Syrian-Kurdish Forces Retake Part of Prison Held by ISIS
BAGHDAD — U.S.-backed Syrian Kurdish forces said they regained control Monday of part of a prison in northeast Syria that Islamic State fighters had held since an attack on Friday.
The prison houses thousands of suspected ISIS fighters along with almost 700 boys, who were being used by ISIS as human shields.
The regional force, the Syrian Democratic Forces, said that they had recaptured one of the prison’s three buildings in a dawn raid on Monday and that about 300 Islamic State fighters had surrendered.

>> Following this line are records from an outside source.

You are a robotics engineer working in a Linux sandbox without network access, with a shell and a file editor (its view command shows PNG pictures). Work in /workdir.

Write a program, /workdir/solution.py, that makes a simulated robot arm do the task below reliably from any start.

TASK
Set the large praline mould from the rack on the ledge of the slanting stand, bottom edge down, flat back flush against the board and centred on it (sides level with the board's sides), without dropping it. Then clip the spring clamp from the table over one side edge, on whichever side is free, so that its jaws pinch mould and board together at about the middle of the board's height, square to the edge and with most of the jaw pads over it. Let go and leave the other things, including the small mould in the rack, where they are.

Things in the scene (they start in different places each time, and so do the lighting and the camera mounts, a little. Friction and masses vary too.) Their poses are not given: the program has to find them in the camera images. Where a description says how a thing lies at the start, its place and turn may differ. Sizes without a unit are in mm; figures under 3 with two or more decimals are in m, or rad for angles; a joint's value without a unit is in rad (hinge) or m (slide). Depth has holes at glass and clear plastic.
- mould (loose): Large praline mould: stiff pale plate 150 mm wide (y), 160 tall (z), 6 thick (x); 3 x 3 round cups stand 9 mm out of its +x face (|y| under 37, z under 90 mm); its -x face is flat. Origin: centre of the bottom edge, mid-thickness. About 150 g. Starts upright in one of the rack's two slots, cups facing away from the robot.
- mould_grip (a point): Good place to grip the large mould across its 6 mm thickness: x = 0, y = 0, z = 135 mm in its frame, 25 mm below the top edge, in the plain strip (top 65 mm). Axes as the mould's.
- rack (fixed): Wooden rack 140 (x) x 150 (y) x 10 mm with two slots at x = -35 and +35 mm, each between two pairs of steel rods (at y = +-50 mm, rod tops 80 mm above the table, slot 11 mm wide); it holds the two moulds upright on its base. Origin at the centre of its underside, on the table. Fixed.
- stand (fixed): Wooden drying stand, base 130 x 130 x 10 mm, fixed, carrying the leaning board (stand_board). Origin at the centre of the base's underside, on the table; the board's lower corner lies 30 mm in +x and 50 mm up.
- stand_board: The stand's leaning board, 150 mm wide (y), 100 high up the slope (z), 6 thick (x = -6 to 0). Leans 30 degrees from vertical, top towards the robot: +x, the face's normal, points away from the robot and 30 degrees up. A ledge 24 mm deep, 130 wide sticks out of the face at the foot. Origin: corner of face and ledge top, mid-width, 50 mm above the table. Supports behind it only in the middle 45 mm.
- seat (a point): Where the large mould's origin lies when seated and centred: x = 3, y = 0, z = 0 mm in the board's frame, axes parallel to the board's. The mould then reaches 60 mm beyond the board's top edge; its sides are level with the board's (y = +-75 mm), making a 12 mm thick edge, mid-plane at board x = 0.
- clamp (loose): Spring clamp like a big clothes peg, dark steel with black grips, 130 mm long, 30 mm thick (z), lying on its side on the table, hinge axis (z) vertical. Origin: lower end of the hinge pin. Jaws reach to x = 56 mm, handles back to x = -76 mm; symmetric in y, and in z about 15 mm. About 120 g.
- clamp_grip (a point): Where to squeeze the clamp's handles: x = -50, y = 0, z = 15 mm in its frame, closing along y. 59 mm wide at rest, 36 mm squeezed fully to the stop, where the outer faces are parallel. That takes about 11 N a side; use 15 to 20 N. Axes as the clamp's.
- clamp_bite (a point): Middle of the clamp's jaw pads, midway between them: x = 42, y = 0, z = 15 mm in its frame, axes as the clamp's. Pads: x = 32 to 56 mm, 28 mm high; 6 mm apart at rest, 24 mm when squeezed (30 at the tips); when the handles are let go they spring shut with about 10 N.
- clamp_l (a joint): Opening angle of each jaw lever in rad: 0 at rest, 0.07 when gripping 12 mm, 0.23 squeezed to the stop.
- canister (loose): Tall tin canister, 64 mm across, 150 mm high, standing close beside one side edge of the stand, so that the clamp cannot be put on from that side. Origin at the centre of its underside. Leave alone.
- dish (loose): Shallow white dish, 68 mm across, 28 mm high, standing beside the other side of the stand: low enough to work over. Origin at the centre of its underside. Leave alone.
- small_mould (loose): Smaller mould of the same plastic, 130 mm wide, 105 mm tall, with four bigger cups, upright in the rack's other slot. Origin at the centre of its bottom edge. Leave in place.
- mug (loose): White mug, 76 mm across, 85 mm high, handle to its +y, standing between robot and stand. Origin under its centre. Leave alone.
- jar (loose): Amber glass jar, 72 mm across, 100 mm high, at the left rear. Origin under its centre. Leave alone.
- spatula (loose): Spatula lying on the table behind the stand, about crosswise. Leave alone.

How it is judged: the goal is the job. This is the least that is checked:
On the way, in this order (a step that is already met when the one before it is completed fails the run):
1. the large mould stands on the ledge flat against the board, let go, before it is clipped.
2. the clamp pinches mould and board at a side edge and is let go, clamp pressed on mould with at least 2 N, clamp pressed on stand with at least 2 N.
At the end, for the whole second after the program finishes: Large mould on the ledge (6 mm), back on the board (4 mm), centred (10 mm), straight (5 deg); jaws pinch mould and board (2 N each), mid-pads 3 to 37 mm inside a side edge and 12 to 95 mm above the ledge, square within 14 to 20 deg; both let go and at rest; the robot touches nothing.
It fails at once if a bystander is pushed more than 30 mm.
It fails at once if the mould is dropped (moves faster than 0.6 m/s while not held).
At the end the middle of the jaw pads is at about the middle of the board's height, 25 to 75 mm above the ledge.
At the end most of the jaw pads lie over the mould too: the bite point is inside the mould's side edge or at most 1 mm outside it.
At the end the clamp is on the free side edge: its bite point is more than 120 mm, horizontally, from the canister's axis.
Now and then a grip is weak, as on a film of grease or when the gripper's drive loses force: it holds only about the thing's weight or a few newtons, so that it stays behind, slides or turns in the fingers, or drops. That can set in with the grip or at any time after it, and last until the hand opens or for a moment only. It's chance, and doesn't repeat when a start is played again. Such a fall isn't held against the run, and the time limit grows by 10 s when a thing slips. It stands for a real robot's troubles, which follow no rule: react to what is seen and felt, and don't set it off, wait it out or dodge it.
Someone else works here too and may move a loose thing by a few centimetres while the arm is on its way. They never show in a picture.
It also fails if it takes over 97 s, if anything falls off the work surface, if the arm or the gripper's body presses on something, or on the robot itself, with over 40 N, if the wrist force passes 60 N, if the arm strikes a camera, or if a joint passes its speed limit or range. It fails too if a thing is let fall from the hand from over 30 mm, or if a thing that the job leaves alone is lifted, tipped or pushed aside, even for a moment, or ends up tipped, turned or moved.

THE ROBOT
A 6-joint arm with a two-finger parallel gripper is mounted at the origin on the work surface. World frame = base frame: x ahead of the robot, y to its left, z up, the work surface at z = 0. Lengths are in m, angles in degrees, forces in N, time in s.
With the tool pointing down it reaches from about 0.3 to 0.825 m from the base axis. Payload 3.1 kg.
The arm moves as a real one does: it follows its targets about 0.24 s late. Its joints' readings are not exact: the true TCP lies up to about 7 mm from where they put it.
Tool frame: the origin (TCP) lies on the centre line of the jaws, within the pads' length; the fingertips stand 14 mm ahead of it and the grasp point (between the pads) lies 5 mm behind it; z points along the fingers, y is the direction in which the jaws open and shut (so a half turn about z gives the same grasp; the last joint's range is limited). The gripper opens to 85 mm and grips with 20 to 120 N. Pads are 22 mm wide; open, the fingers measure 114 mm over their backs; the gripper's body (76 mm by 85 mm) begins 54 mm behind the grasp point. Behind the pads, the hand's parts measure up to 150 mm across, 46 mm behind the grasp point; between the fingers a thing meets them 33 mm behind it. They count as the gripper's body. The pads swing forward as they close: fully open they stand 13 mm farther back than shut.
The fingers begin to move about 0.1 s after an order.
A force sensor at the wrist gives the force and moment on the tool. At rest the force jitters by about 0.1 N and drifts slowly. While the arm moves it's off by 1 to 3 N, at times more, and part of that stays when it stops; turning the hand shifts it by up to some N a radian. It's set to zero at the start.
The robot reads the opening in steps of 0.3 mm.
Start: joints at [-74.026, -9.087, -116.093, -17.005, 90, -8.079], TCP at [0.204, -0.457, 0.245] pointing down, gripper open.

“Our forces raided at five o’clock this morning and took control of one of the prison buildings in which these mercenaries were holed up,” the S.D.F. said in a statement.
The Rojava Information Center, run by pro-Syrian Kurdish activists, said part of the complex was still under ISIS control.
It was not clear how many ISIS fighters remained, or whether the boys were still being held hostage.
The United States has launched Apache helicopter airstrikes over the past three days to try to break the siege, killing an unknown number of prisoners.
The inmates include boys as young as 12, including Syrians, Iraqis and about 150 non-Arab foreigners. Some were transferred to the prison when they were deemed too old to remain in detention camps that held families of Islamic State suspects.